How street fashion sparked a WWII race riot in Los Angeles

80 years ago, young men of color were attacked for their “unpatriotic” fashion choices, leading to the Zoot Suit Riots. The repercussions can still be felt today.

Low angle view of an unspecified man wearing a Zoot suit with a watch chain hanging from the waist, his hands in his pockets.
The zoot suit, with its relaxed, flowing lines, was a departure from structured menswear of the 1930s and 40s and became popular in the U.S. with jazz musicians and their young fans, who associated the suits with physical and societal freedom.
Photograph by Graphic House, Archive Photos/Getty Images
ByErin Blakemore
June 01, 2023
9 min read

Eighty years ago in June 1943, fashion on the streets of Los Angeles made its young men a target. Newspaper editor Al Waxman described a scene where angry white servicemen stopped a streetcar downtown, commanding the driver to let them on board.

The men “proceeded to inspect the clothing of the male passengers. ‘We’re looking for zoot-suits to burn,’ they shouted,” Waxman reported. Around him, a growing mob beat zoot suit-clad youths and literally tore the clothing from their bodies. Local officers rebuffed his appeals for help, telling him it was a matter for the military police.

But those targeted for their clothing were also being targeted for their skin color, and Waxman was literally watching a race riot unfold: the Zoot Suit Riots—a week of unbridled violence against Latino, Black, Filipino-American and other L. A. youth of color unleashed by servicemen, inflamed by racial tensions, and fanned by one of 1940s’ most iconic fashions.

‘An emblem of ethnicity’

The flamboyant zoot suit had come into fashion a decade earlier in the 1930s, when London-based tailor Frederick Scholte designed the “drape” or “London” suit.
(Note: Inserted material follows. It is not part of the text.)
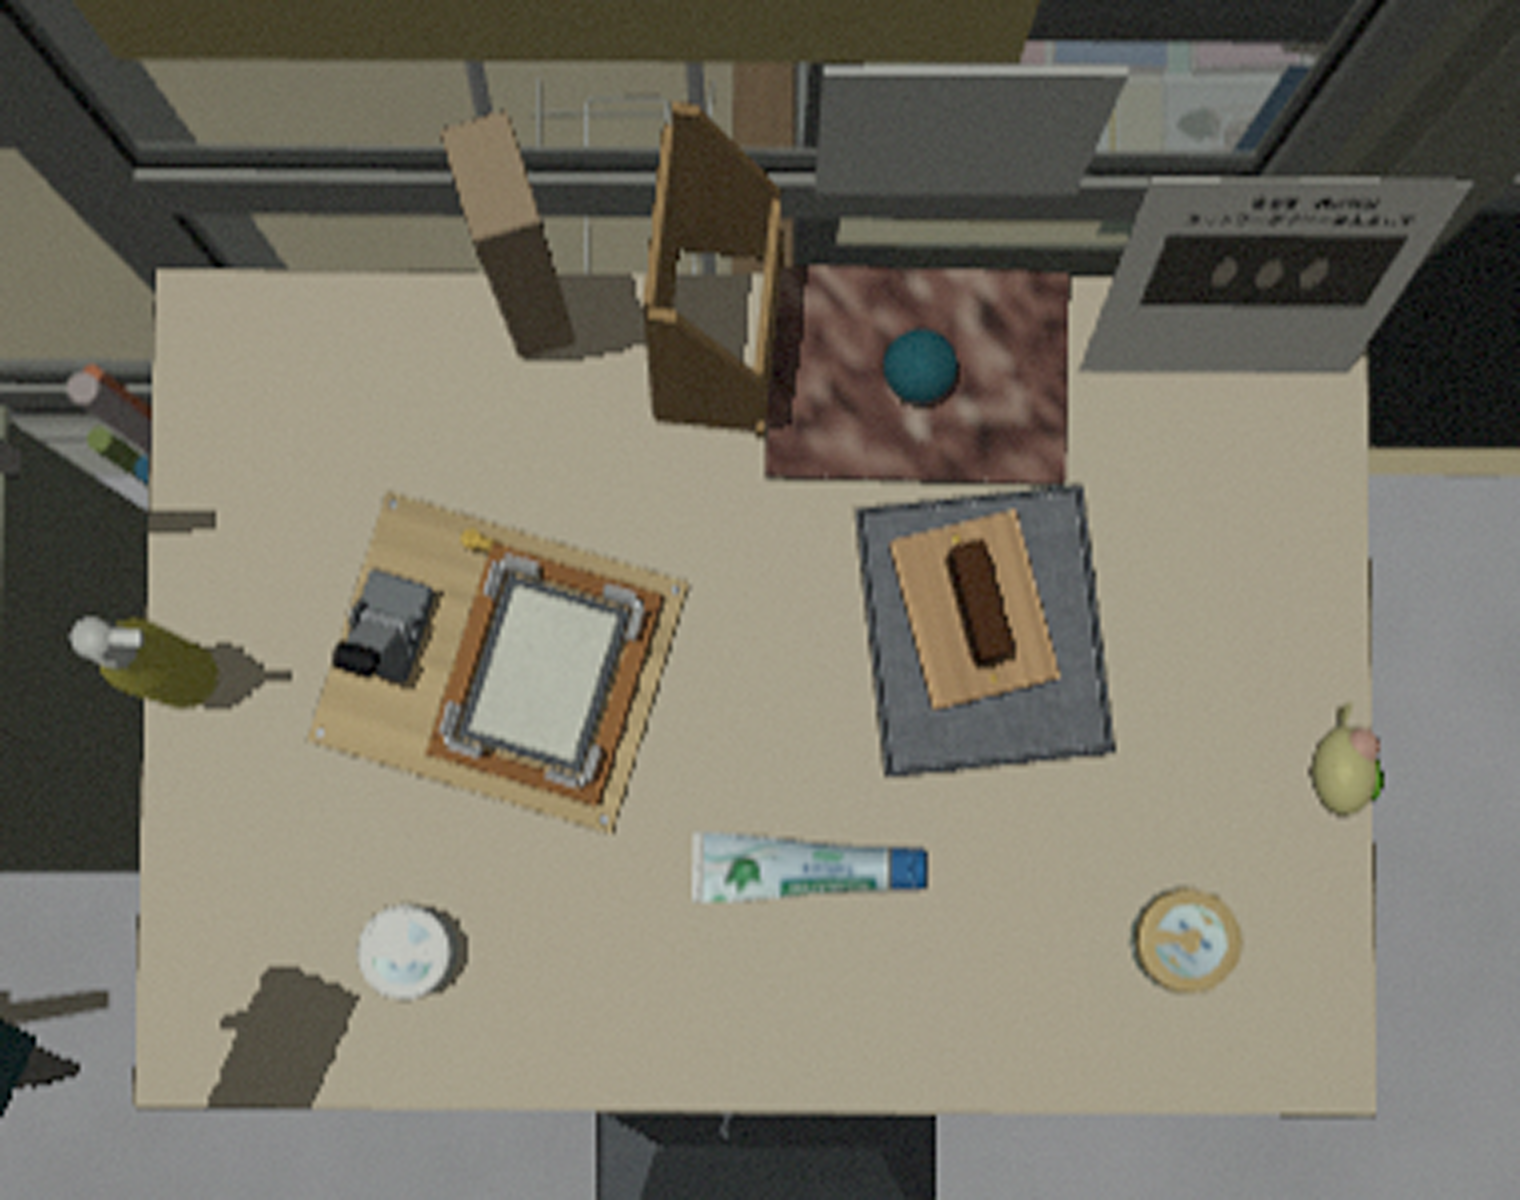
Unlike the structured men’s fashions of the time, Scholte’s suit emphasized the shoulders and featured flowing fabrics. It was enthusiastically embraced in the U.S., and soon Black jazz performers like Cab Calloway were wearing the suits. Their fans, young men of color who associated the suits with physical and societal freedom, also adopted the look, buying too-large suits off the rack and modifying them for maximum danceability and flair.

Teenage boys zoot suits walk down a city street in 1943, catching glares and side-eyes from men in military attire.
Teenage boys wearing zoot suits walk down a city street in 1943, attracting attention from military and civilian passersby in more standard street wear. The “unpatriotic" baggy outfits were seen as flouting wartime rationing measures. 
Photograph by Bettmann, Getty Images

Though the origins of the word “zoot” are murky, the word seems to have developed out of rhyming slang popular at the time as a purposeful mispronunciation of the word “suit.”

Zoot suits, as they eventually became known, were for dancing and showing off, and eventually the look became associated with Mexican-American, Black, and Filipino-American youth on the West Coast. The suits were what historian Stuart Cosgrove calls “an emblem of ethnicity…a subcultural gesture that refused to concede to the manners of subservience.”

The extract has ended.